Натан ушёл, а Зумруд ещё долго сидела перед картиной и смотрела – то в пустые и безжизненные глаза Саломеи, то в полные жизни вытаращенные глаза Крестителя, и пыталась найти ответ на свой вопрос: как живой человек, обладающий крепким и здоровым телом, может быть таким мёртвым, а мёртвый – таким живым? Сколько она так сидела, она не знала, но очнувшись, обнаружила, что рядом с ней стоит Боря и тоже смотрит на картину. Зумруд вздрогнула, стянула со стола большую скатерть и накрыла картину.

– Нельзя тебе на это смотреть! – закричала она. – Забудь о том, что видел!

На самом деле Зумруд хотела сказать это себе. Это она хотела забыть о том, что только что увидела. Она схватила картину и отнесла её в деревянную избушку, где обычно сваливался всякий хлам. Там картина простоит нетронутая пятнадцать лет, до тех пор, пока избушку не разберут по брёвнам и не перевезут в другое место.

4

Наутро Зумруд оставила Борю на соседку и пошла в город, ведь Натан велел ей обменять часть денег самой. Вокруг с выпученными глазами сновали люди. У Сбербанка выстроилась километровая очередь. К очереди подходили люди и предлагали доллары в обмен на сторублевки, сто рублей – один доллар, хотя ещё вчера – Зумруд это знала, так как для московских врачей покупала доллары на чёрном рынке – стоили двадцать пять. Слухи о денежной реформе ходили уже давно, но мало кто придавал им значения, да к тому же всего несколько дней назад эти слухи были опровергнуты на самом высоком уровне. Сам премьер-министр Павлов обещал, что реформы никакой не будет. Иначе они нашли бы способ избавиться от крупных купюр заранее.

– Денег нет! – кричит кассир в окошко. – Не привезли денег, уходите по домам!

Пенсионеры пытаются обменять положенные двести рублей, судорожно записывают номера очереди на завтра – на ладони. Это напомнило Зумруд кадры военного времени, которые она любила смотреть после того, как уложит спать Борю. Они давали ей силы: раз те люди выжили в страшной войне, значит и она выдержит в своей войне, которая по сравнению с той большой казалась ей детской игрой. И, словно читая её мысли, рядом запричитала дряхлая старушка.

– Я блокаду Ленинграда пережила, тогда мы тоже номера на ладони записывали, чтобы хлеб получить. А эту блокаду, чувствую, мне не пережить.

– Бабушка, а вам сколько поменять нужно? – спросила Зумруд.

– Мне пятьсот надо. Я на похороны себе копила. А пенсионерам можно только двести, а остальное по заявлению в горисполком. На всё про всё – три дня, а они ещё ни денег не привезли, ни комиссии при исполкоме не создали. Значит, и хоронить меня будут как собаку. Жила бедно, хотела умереть достойно. Но, видимо, не судьба.

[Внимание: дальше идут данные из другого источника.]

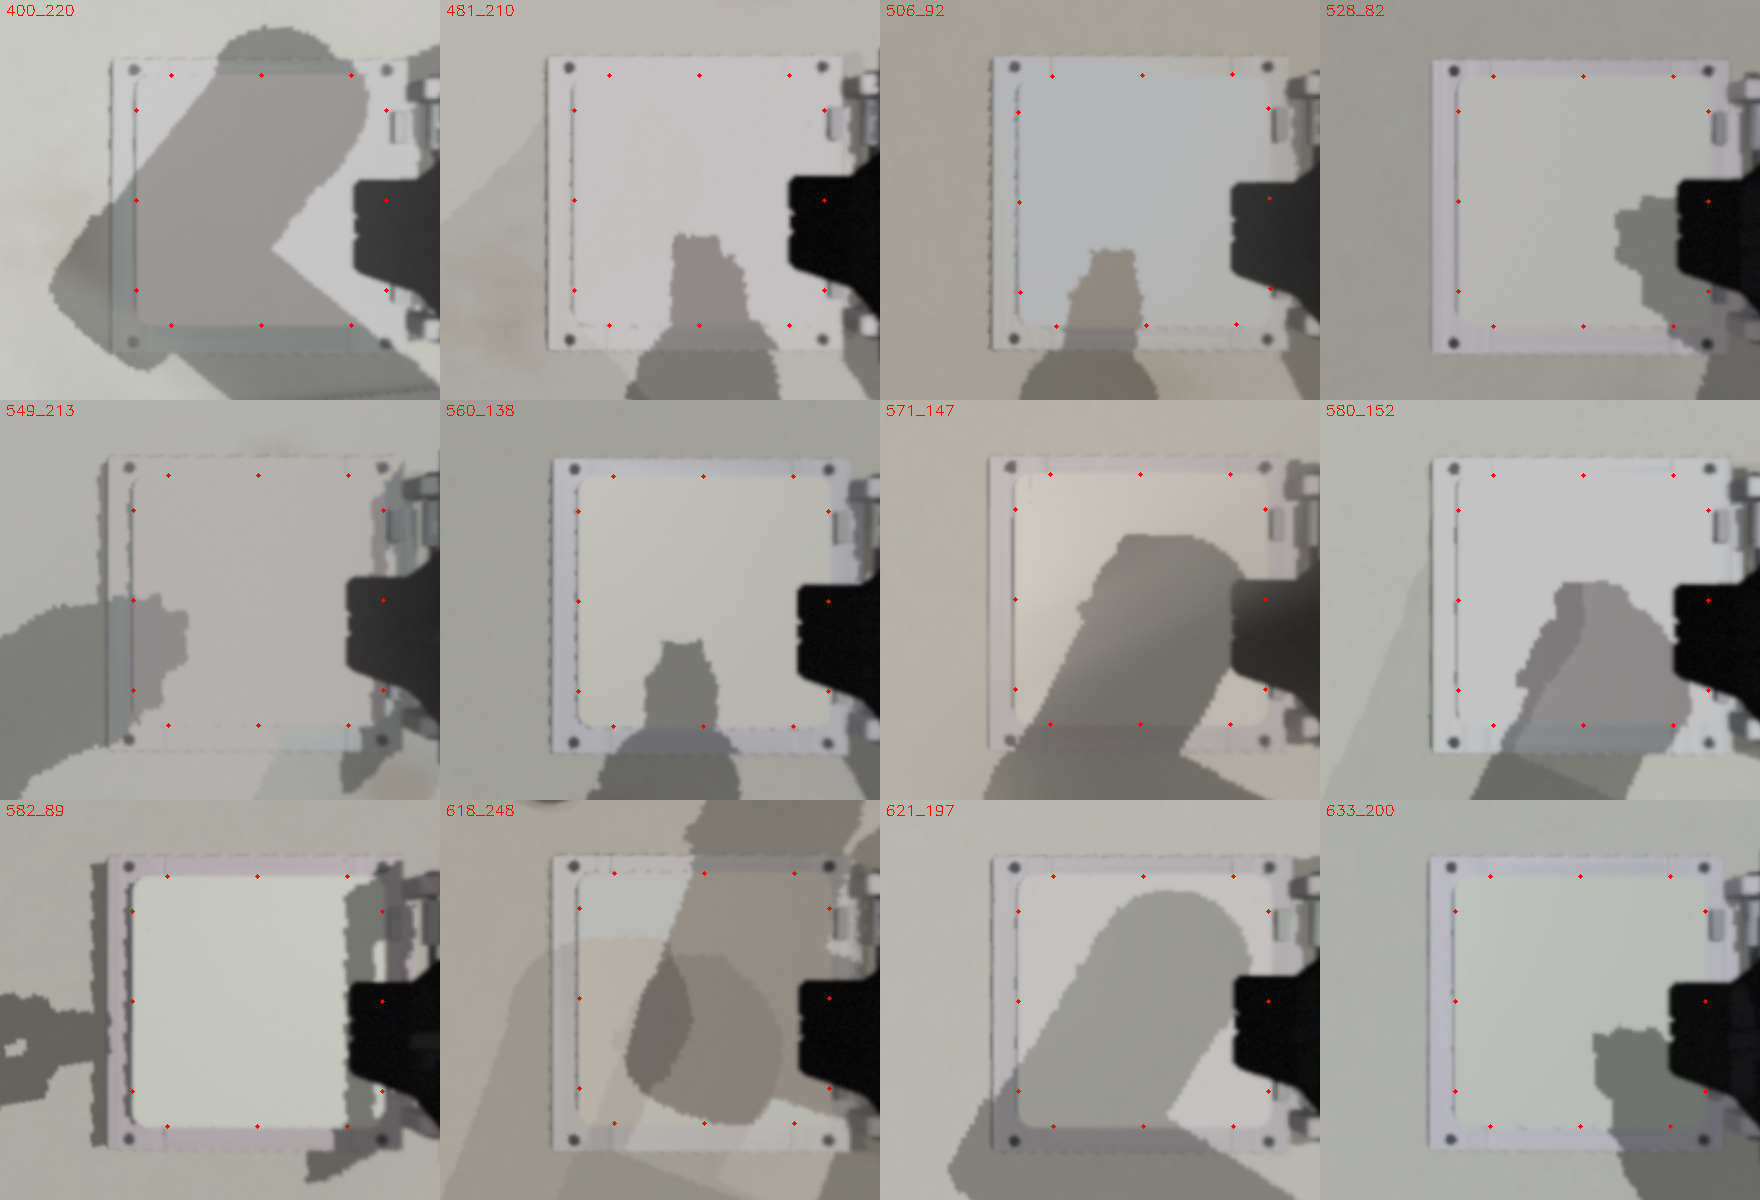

– Бабушка, вы только не переживайте, всё будет хорошо. Не могут они так поступить с людьми. Обязательно вам ваши пятьсот рублей обменяют.

– Они – не могут? Они ещё как могут. Ну да ладно. Я, русский человек, всю жизнь патриоткой была, сначала комсомолкой, потом членом партии, коммунисткой. И что в итоге? Стою как попрошайка, с цифрой на ладони, и молю вернуть мне мои жалкие пятьсот рублей. Для чего жила, спрашивается? Для чего всю жизнь спину гнула? Ни на лекарства, ни на достойную старость денег нет. Всё время уходит на очереди. То за хлебом, то за солью. А сейчас и стояние в очереди не помогает. Пустота вокруг. Ни молока, ни мяса, ни хлеба. Куда весь хлеб уходит? Ведь вокруг же пшеничные поля, кукурузные поля. Была бы помоложе, пошла бы работать. А сейчас что уже? Сейчас только ждать осталось, когда Господь наш Иисус меня к себе призовёт. Ты, дочка, верующая?

– Я? – Зумруд растерялась.

– Ты-ты, а кто же ещё? Я с тобой разговариваю. Ты нашей веры-то? Христианской?

– Я – еврейка, – честно ответила Зумруд.

– А-а-а, – бабушка сжала губы, – из этих-то? Ну это ничего, это поправимо. Пойди, раскайся, прими крещение, и всё будет хорошо. Нет другого Бога, кроме Христа. Спасёшься – не для этой жизни, так хоть для следующей.

– Нет, не пойду. – Зумруд почувствовала, как в голове летают назойливые мухи. – Мне и с моей верой хорошо. Я горжусь быть еврейкой.